Me Sanjeev Teeluckdharry, Leading Counsel de David Gaiqui : «Mission accomplie avec honneur et intégrité»

 

L’avocat parlementaire se félicite du travail effectué par son équipe et lui durant une semaine très mouvementée suivant l’arrestation controversée de David Gaiqui et la menace d’une éventuelle arrestation pour breach of ICTA qui pesait sur son confrère Anoup Goodary. «Mission accomplie avec honneur et intégrité», souligne Sanjeev Teeluckdharry. Le directeur des poursuites publiques a décidé de rayer la charge provisoire de vol avec violence qui pesait sur David Gaiqui. La police soupçonnait son client d’être impliqué dans la série de vols qui secoue le pays depuis quelques mois.

 


 

L’inspecteur Coothen du service de presse de la police : «Il n’y a pas eu de transfert punitif»

 

 

Il est catégorique : «Il n’y a pas eu de transfert punitif.» L’inspecteur Shiva Coothen, responsable du service de presse de la police, souligne qu’il y a deux enquêtes en cours suivant les allégations de brutalités policières de David Gaiqui. L’une au niveau du CCID et l’autre au niveau de la National Human Rights Commission. Le vendredi 2 février, un sergent et deux constables de la CID de Curepipe ont été transférés à la SSU. «C’est dans un souci de transparence que le sergent et les deux constables ont été mutés», selon lui. Et d’ajouter : «Il y a toujours eu des transferts au sein de la force policière. C’est un exercice courant.»

 


 

Maneesh Gobin, Attorney General : «La loi sera appliquée sans concession»

 

 

Il n’a pas chômé.
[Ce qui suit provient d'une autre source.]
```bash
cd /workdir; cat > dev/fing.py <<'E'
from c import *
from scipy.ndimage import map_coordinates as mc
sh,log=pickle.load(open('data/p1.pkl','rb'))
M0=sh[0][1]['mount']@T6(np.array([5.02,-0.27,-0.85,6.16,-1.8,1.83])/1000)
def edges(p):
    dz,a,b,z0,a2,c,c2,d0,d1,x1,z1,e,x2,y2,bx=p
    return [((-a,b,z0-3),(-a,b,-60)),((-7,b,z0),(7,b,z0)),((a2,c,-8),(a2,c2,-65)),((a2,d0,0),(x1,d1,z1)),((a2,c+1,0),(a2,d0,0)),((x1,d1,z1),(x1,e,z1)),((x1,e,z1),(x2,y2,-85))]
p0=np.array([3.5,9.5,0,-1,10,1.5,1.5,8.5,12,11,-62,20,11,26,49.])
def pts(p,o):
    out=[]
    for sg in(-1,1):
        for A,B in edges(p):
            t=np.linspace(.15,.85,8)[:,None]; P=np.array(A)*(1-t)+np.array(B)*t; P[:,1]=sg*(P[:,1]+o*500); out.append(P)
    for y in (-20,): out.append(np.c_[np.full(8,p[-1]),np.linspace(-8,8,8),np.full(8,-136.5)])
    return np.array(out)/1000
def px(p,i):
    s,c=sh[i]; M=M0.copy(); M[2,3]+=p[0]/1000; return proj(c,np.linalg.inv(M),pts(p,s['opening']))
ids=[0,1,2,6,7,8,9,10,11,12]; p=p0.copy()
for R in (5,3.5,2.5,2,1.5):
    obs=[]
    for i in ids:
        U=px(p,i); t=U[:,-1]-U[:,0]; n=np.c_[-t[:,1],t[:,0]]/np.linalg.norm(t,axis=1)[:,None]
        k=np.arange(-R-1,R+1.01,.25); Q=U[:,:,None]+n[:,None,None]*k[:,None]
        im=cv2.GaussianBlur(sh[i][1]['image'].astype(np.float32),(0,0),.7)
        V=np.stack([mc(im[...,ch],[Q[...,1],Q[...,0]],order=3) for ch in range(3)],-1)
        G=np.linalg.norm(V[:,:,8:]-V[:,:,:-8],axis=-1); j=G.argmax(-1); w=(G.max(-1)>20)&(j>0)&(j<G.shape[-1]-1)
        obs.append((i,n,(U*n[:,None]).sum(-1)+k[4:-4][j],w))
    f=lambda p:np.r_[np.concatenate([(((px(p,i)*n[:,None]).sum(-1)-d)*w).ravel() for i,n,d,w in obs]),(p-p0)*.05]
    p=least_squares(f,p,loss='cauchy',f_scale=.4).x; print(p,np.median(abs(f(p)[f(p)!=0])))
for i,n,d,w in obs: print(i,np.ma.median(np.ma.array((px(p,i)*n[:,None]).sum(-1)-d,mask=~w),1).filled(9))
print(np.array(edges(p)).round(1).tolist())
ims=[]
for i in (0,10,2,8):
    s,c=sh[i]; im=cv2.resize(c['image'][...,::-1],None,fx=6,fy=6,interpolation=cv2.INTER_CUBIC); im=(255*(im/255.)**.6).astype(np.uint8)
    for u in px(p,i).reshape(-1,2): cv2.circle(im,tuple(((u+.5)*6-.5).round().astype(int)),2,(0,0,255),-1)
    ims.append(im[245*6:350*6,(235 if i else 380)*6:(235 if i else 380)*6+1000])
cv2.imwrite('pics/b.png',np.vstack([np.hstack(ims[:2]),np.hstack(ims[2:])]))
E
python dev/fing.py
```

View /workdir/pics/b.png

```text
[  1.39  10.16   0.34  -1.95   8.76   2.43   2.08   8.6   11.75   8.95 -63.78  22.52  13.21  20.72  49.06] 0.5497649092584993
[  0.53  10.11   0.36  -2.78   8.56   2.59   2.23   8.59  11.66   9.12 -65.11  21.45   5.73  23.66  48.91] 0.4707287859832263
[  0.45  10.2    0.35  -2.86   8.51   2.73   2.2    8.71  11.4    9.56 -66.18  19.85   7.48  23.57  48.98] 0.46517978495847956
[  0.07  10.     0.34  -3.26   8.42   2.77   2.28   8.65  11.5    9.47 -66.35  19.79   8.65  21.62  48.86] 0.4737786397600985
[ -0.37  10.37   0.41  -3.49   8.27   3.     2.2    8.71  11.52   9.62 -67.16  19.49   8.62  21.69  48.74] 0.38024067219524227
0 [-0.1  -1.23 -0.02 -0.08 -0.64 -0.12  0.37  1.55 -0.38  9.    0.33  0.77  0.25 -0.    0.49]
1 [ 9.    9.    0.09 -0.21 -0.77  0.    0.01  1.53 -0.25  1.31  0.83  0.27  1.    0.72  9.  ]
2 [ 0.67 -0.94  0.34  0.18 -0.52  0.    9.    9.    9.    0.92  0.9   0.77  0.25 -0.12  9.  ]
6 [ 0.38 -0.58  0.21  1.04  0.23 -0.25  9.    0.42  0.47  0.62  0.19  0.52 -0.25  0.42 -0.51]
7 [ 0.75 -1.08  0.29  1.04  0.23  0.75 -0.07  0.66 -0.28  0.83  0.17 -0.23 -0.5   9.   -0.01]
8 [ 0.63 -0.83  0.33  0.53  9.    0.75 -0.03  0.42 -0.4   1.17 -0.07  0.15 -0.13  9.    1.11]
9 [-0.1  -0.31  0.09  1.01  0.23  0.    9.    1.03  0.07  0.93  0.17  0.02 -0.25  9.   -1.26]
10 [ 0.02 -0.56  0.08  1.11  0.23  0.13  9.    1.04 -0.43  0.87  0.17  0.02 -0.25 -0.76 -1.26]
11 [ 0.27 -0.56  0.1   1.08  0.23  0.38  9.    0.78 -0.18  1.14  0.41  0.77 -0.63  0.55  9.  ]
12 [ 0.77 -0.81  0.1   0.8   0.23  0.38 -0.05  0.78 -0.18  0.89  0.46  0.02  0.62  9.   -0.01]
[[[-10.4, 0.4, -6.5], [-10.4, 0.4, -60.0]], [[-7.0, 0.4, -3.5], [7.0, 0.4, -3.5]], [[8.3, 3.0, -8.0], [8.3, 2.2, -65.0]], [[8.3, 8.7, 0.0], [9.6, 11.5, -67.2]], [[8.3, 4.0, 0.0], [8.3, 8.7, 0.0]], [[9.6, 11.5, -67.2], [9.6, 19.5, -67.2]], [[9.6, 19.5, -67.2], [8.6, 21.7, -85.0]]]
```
L’Attorney General Maneesh Gobin a rencontré le président de la National Human Rights Commission au sujet de l’affaire Gaiqui le lundi 29 janvier pour s’informer des progrès accomplis sur ce dossier suite à la plainte déposée devant cette instance par le principal concerné, le dimanche 28 janvier. L’enquête avance de façon rassurante et satisfaisante, avance Maneesh Gobin :  «Les institutions travaillent en toute indépendance et en toute sérénité. La loi sera appliquée dans toute sa rigueur et sans concession. Je m’abstiendrai de commentaires additionnelles en attendant les conclusions de l’enquête en cours.»

 


 

Lindley Couronne, directeur de DIS-MOI : «Cette photo est une prima facie evidence de torture»

 

Il ne mâche pas ses mots. «Si cette photo s’avère authentique, DIS-MOI la considère comme une prima facie evidence de torture», avance le directeur de DIS-MOI (Droits Humains Océan Indien), Lindley Couronne. Cette organisation, qui milite pour le respect des droits de l’homme, demande ainsi l’instauration d’une commission parlementaire des droits de l’homme au Parlement pour améliorer la culture des droits humains. DIS-MOI lance aussi un appel au gouvernement quant au projet de loi PACE (The Police and Criminal Evidence Bill), «qui dort quelque part dans un tiroir». L’organisation demande également aux Mauriciens d’être vigilants par rapport à ce cas et appellera bientôt à une manifestation citoyenne si justice n’est pas rendue.